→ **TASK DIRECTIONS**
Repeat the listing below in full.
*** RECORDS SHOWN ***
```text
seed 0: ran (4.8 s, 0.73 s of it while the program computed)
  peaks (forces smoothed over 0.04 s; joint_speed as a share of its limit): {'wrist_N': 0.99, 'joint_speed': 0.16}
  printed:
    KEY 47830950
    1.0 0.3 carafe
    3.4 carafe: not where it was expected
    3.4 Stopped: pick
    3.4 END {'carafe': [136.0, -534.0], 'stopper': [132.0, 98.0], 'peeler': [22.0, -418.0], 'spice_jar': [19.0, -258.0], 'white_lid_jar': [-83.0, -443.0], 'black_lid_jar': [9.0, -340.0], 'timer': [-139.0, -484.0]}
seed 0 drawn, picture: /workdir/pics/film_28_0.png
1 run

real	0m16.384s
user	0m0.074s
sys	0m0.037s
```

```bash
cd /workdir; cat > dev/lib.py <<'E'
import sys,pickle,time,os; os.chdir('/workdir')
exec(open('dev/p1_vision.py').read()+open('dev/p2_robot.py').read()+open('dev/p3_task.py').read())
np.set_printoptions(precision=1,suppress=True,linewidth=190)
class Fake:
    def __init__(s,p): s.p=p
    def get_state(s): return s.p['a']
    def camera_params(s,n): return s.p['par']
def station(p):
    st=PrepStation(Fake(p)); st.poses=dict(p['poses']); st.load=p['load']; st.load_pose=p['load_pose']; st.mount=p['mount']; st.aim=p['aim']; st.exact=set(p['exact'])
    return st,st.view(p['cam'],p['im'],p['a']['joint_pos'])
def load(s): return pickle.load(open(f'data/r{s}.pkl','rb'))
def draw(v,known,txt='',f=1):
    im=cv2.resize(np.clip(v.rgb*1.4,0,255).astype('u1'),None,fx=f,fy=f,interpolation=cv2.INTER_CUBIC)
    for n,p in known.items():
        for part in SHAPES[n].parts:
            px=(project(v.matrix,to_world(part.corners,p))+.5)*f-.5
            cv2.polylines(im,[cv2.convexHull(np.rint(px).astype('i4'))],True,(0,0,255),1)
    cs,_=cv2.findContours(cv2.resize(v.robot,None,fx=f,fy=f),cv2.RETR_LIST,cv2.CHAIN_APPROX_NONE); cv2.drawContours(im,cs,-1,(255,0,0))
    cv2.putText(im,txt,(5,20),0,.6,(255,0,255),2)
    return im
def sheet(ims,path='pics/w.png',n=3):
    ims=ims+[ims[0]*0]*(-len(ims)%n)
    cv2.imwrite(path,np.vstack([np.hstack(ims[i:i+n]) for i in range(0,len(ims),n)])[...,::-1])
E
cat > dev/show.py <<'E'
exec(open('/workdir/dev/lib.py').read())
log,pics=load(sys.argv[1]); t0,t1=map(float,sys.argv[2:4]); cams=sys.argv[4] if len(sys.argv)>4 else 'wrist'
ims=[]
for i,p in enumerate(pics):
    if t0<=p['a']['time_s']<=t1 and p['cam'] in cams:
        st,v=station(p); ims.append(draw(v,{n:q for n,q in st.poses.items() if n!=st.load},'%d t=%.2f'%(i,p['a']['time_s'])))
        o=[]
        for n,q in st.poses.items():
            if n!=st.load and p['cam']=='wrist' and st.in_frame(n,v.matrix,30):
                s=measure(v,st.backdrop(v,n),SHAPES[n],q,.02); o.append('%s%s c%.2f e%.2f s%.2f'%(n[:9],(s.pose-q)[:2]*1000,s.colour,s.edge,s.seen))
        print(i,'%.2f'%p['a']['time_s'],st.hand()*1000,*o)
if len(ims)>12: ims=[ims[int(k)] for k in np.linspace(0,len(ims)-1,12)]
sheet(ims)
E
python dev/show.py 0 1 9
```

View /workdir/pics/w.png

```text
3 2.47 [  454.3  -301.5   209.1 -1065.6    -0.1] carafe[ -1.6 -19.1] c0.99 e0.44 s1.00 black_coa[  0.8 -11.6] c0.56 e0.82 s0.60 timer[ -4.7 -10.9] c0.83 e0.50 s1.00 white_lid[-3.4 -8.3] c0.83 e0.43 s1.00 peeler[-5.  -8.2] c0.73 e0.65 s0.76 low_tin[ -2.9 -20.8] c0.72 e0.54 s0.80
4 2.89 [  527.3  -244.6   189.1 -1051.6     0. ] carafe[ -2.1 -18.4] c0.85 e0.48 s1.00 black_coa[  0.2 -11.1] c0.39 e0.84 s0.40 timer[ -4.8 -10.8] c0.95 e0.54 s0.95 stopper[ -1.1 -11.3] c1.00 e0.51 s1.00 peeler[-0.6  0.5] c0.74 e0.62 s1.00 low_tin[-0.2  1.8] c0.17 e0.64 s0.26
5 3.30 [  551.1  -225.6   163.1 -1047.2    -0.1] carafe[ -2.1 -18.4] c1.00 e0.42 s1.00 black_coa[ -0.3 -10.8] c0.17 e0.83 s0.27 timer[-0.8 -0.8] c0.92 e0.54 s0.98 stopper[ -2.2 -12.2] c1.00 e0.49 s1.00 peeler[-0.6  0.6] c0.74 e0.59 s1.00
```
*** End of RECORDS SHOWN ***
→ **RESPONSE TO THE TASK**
```text
seed 0: ran (4.8 s, 0.73 s of it while the program computed)
  peaks (forces smoothed over 0.04 s; joint_speed as a share of its limit): {'wrist_N': 0.99, 'joint_speed': 0.16}
  printed:
    KEY 47830950
    1.0 0.3 carafe
    3.4 carafe: not where it was expected
    3.4 Stopped: pick
    3.4 END {'carafe': [136.0, -534.0], 'stopper': [132.0, 98.0], 'peeler': [22.0, -418.0], 'spice_jar': [19.0, -258.0], 'white_lid_jar': [-83.0, -443.0], 'black_lid_jar': [9.0, -340.0], 'timer': [-139.0, -484.0]}
seed 0 drawn, picture: /workdir/pics/film_28_0.png
1 run

real	0m16.384s
user	0m0.074s
sys	0m0.037s
```

```bash
cd /workdir; cat > dev/lib.py <<'E'
import sys,pickle,time,os; os.chdir('/workdir')
exec(open('dev/p1_vision.py').read()+open('dev/p2_robot.py').read()+open('dev/p3_task.py').read())
np.set_printoptions(precision=1,suppress=True,linewidth=190)
class Fake:
    def __init__(s,p): s.p=p
    def get_state(s): return s.p['a']
    def camera_params(s,n): return s.p['par']
def station(p):
    st=PrepStation(Fake(p)); st.poses=dict(p['poses']); st.load=p['load']; st.load_pose=p['load_pose']; st.mount=p['mount']; st.aim=p['aim']; st.exact=set(p['exact'])
    return st,st.view(p['cam'],p['im'],p['a']['joint_pos'])
def load(s): return pickle.load(open(f'data/r{s}.pkl','rb'))
def draw(v,known,txt='',f=1):
    im=cv2.resize(np.clip(v.rgb*1.4,0,255).astype('u1'),None,fx=f,fy=f,interpolation=cv2.INTER_CUBIC)
    for n,p in known.items():
        for part in SHAPES[n].parts:
            px=(project(v.matrix,to_world(part.corners,p))+.5)*f-.5
            cv2.polylines(im,[cv2.convexHull(np.rint(px).astype('i4'))],True,(0,0,255),1)
    cs,_=cv2.findContours(cv2.resize(v.robot,None,fx=f,fy=f),cv2.RETR_LIST,cv2.CHAIN_APPROX_NONE); cv2.drawContours(im,cs,-1,(255,0,0))
    cv2.putText(im,txt,(5,20),0,.6,(255,0,255),2)
    return im
def sheet(ims,path='pics/w.png',n=3):
    ims=ims+[ims[0]*0]*(-len(ims)%n)
    cv2.imwrite(path,np.vstack([np.hstack(ims[i:i+n]) for i in range(0,len(ims),n)])[...,::-1])
E
cat > dev/show.py <<'E'
exec(open('/workdir/dev/lib.py').read())
log,pics=load(sys.argv[1]); t0,t1=map(float,sys.argv[2:4]); cams=sys.argv[4] if len(sys.argv)>4 else 'wrist'
ims=[]
for i,p in enumerate(pics):
    if t0<=p['a']['time_s']<=t1 and p['cam'] in cams:
        st,v=station(p); ims.append(draw(v,{n:q for n,q in st.poses.items() if n!=st.load},'%d t=%.2f'%(i,p['a']['time_s'])))
        o=[]
        for n,q in st.poses.items():
            if n!=st.load and p['cam']=='wrist' and st.in_frame(n,v.matrix,30):
                s=measure(v,st.backdrop(v,n),SHAPES[n],q,.02); o.append('%s%s c%.2f e%.2f s%.2f'%(n[:9],(s.pose-q)[:2]*1000,s.colour,s.edge,s.seen))
        print(i,'%.2f'%p['a']['time_s'],st.hand()*1000,*o)
if len(ims)>12: ims=[ims[int(k)] for k in np.linspace(0,len(ims)-1,12)]
sheet(ims)
E
python dev/show.py 0 1 9
```

View /workdir/pics/w.png

```text
3 2.47 [  454.3  -301.5   209.1 -1065.6    -0.1] carafe[ -1.6 -19.1] c0.99 e0.44 s1.00 black_coa[  0.8 -11.6] c0.56 e0.82 s0.60 timer[ -4.7 -10.9] c0.83 e0.50 s1.00 white_lid[-3.4 -8.3] c0.83 e0.43 s1.00 peeler[-5.  -8.2] c0.73 e0.65 s0.76 low_tin[ -2.9 -20.8] c0.72 e0.54 s0.80
4 2.89 [  527.3  -244.6   189.1 -1051.6     0. ] carafe[ -2.1 -18.4] c0.85 e0.48 s1.00 black_coa[  0.2 -11.1] c0.39 e0.84 s0.40 timer[ -4.8 -10.8] c0.95 e0.54 s0.95 stopper[ -1.1 -11.3] c1.00 e0.51 s1.00 peeler[-0.6  0.5] c0.74 e0.62 s1.00 low_tin[-0.2  1.8] c0.17 e0.64 s0.26
5 3.30 [  551.1  -225.6   163.1 -1047.2    -0.1] carafe[ -2.1 -18.4] c1.00 e0.42 s1.00 black_coa[ -0.3 -10.8] c0.17 e0.83 s0.27 timer[-0.8 -0.8] c0.92 e0.54 s0.98 stopper[ -2.2 -12.2] c1.00 e0.49 s1.00 peeler[-0.6  0.6] c0.74 e0.59 s1.00
```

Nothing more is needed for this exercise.